Factors which this court states should be considered in determining whether the debtor’s financial records are adequate to overcome an objection to discharge under § 727(a)(3) by a creditor are
“whether a debtor was engaged in business and, if so, the complexity and volume of the business; the amount of the debtor’s obligations; whether the debt- or’s failure to keep or preserve books and records was due to the debtor’s fault; the debtor’s education, business experience and sophistication; the customary business practices for record keeping in the debtor’s type of business; the degree of accuracy disclosed by the debtor’s existing books and records; the extent of any egregious conduct on the debtor’s part; and the debtor’s courtroom demeanor.”
Goldstein, supra, 123 B.R. at 522. Acceptable excuses for failure to maintain sufficient business records are lack of sophistication with regard to business matters, the debtor’s subordinate role in the business operation, and that the debtor is an innocent spouse who relied on the other spouse for record keeping. Id. at 523. Consequently, experienced and sophisticated business persons are usually held to a high degree of accountability with regard [to] record keeping. Alten, supra, 958 F.2d at 1231.

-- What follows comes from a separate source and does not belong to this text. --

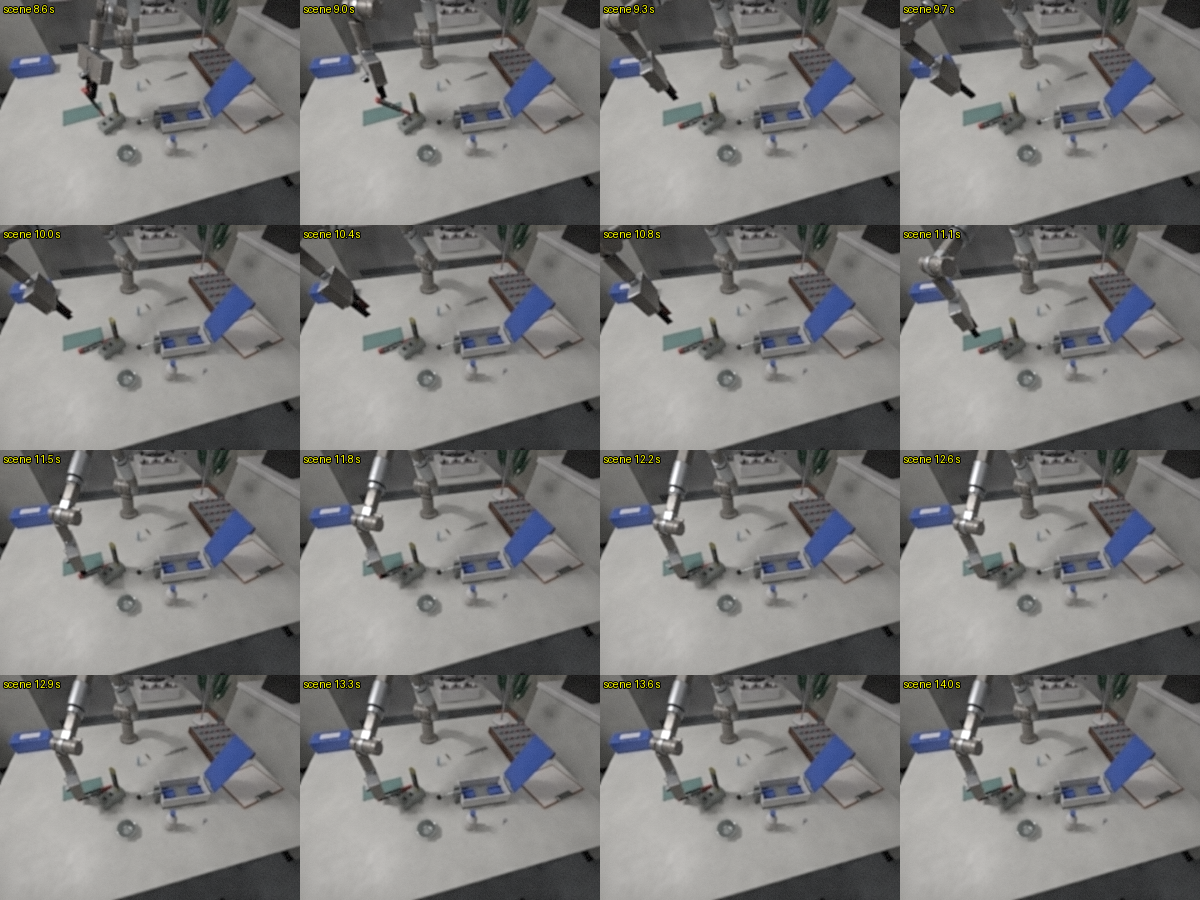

See also In re Juzwiak, 89 F.3d 424, 427-28 (7th Cir.1996).

The Plaintiffs have proven that Sunrise’s income tax return included entries which the Debtors could not explain and that the Debtors threw away certain documents related to their former business. However, we do not think that proof of these facts satisfies the Plaintiffs’ initial burdens of proving that the Debtors’ record keeping was generally inadequate or that it was impossible to ascertain then- financial condition on the basis of the records produced. Indeed, the Sunrise Trustee produced, from the Debtors’ records, his own “payment analysis” of every Sunrise transfer from the beginning of 1995 forward. Hence, it was hardly “impossible” to determine Sunrise’s and the Debtors’ financial conditions from the records produced.

As we suggested to the Debtors’ Trustee, if the principal inquiry involved entries on Sunrise’s tax return, it would have seemed logical for one of the two Plaintiffs and/or Bell’s special counsel to have examined or deposed the accountant who prepared these returns way back on April 24,1997, especially given the long time for availing themselves of such an opportunity during the litigation of these matters.

Having failed to make out a prima facie case based on § 727(a)(3), pursuant to the standards set forth in Blanchard, supra, and quoted at pages 10-11 supra, we need not proceed further in the analysis set forth there in order to render judgment in favor of the Debtor. As noted in In re McCoy, 114 B.R. 489, 500 (Bankr.S.D.Ohio 1990),

[w]hile § 727(a)(3) could be interpreted in a draconian fashion to require maintenance, preservation, and production of comprehensive records of every minute detail of a debtor’s financial ánd business activity as a precondition to a grant of discharge, the weight of decisional authority unequivocally demonstrates that such an interpretation is wholly in appropriate. Rhoades v. Wikle, 453 F.2d 51, 53 (9th Cir.1971) (Act case); Peoples State Bank v. Drenckhahn (In re Drenckhahn), 77 B.R. 697, 707 (Bankr.D.Minn.1987); First Nat’l. Bank v. Williams (In re Williams), 62 B.R. 590, 593 (Bankr.N.D.Tex.1986); Broad Nat’l. Bank v. Kadison, 26 B.R. 1015, 1018 (D.N.J.1983) . . . .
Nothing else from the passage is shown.